Posteriormente o termo foi estendido a outras esferas da vida humana, inclusive transformações sociais.


Crise é um termo que engloba outros, como:
ruptura = rompimento, quebra, corte, interrupção
instabilidade = falta de solidez, de constância, insegurança, incerteza
transição = passagem, mudança, evolução
desequilíbrio = desarmonia, desigualdade, inadaptação


Quando atinge uma situação dinâmica, a crise lhe imprime um rumo diferente, forçando uma tomada de posição, um rumo, que, não importa qual, estabelecerá uma nova situação dinâmica.


Quando atinge uma situação estática, a crise força um movimento, dando-lhe uma condição dinâmica que antes não existia.


O filósofo Saint-Simon propôs que a história evolui em sucessões de épocas "orgânicas" e "críticas". As orgânicas são os momentos de estabilidade, de prevalência de um sistema de crenças bem definido que a tudo norteia, que, em determinado momento, vê o sistema questionado, com o surgimento de outro, gerando novo período orgânico.


Crise não é, necessariamente, percebida como tal por todos as pessoas, ou grupos sociais, ou mesmo por todos os indivíduos de uma comunidade. Ou, nem toda crise é um fato negativo, ou positivo, para todos.

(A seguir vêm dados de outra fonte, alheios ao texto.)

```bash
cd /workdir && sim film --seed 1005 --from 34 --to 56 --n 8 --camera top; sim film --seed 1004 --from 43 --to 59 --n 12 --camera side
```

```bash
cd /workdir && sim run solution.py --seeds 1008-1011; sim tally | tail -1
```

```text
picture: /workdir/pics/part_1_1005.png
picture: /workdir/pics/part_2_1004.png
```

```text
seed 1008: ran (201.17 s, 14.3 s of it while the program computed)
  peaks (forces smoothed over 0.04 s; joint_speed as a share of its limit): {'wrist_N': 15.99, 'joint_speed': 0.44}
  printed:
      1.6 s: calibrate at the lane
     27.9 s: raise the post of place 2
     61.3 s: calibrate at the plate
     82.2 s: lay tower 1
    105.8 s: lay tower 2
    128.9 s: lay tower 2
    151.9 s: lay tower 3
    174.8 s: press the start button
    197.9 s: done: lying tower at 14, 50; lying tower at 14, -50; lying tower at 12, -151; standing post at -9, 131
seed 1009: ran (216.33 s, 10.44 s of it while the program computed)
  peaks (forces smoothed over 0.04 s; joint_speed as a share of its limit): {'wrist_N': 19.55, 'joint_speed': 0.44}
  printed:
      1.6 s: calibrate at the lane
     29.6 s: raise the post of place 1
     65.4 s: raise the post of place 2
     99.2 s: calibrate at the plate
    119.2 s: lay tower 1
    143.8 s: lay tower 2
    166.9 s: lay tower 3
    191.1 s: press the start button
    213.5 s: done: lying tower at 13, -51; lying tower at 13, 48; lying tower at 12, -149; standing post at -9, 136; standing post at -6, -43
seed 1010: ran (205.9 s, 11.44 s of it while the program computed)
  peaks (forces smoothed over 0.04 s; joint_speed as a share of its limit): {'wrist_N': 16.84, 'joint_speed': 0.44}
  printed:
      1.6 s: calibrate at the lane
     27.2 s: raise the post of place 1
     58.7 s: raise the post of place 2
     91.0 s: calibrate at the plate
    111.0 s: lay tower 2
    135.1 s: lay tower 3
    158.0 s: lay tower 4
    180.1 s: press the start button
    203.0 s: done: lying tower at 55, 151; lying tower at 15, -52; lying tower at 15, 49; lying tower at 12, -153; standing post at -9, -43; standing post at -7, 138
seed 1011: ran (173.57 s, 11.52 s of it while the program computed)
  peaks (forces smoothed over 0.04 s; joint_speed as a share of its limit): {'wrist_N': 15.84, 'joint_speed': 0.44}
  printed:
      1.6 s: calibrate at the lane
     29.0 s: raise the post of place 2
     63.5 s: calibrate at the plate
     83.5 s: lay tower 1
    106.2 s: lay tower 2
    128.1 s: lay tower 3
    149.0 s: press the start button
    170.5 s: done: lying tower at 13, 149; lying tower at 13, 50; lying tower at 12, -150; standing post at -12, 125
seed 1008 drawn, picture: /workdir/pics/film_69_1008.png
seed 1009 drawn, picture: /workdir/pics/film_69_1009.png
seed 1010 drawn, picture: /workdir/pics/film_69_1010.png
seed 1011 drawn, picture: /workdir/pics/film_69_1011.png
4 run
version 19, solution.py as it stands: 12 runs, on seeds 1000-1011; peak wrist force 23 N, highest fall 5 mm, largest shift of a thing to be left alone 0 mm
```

Crises podem afetar toda uma sociedade, como, por exemplo, guerras; ou afetar segmentos específicos, rearranjando os atores no que diz respeito à influência, poder, posição social.


Estará a fé cristã em crise?


Enquanto instituição cultural, o cristianismo vem perdendo poder político gradativamente. As decisões governamentais contrariam, em aparente escala crescente, valores dele originados, ou por ele incorporados e transformados. Por exemplo, a presença de crucifixo em órgãos públicos, ou da bíblia.


Enquanto modeladora dos limites do uso da razão, cerceadora da criatividade através da subordinação da ciência à teologia, o cristianismo é exilado na Academia.


Enquanto revelação divina, perde, para a sociedade em geral, o caráter de exclusividade em relação à verdade; é apenas uma religião dentre outras, tão significativa, ou insignificante, quanto qualquer outra.


Vejo a fé cristã em crise com o mundo no qual ela está inserida: destituída de poder político (quando já o teve), expulsa da universidade (quando foi seu berço, na Idade Média) e rebaixada a manifestação cultural próxima à superstição.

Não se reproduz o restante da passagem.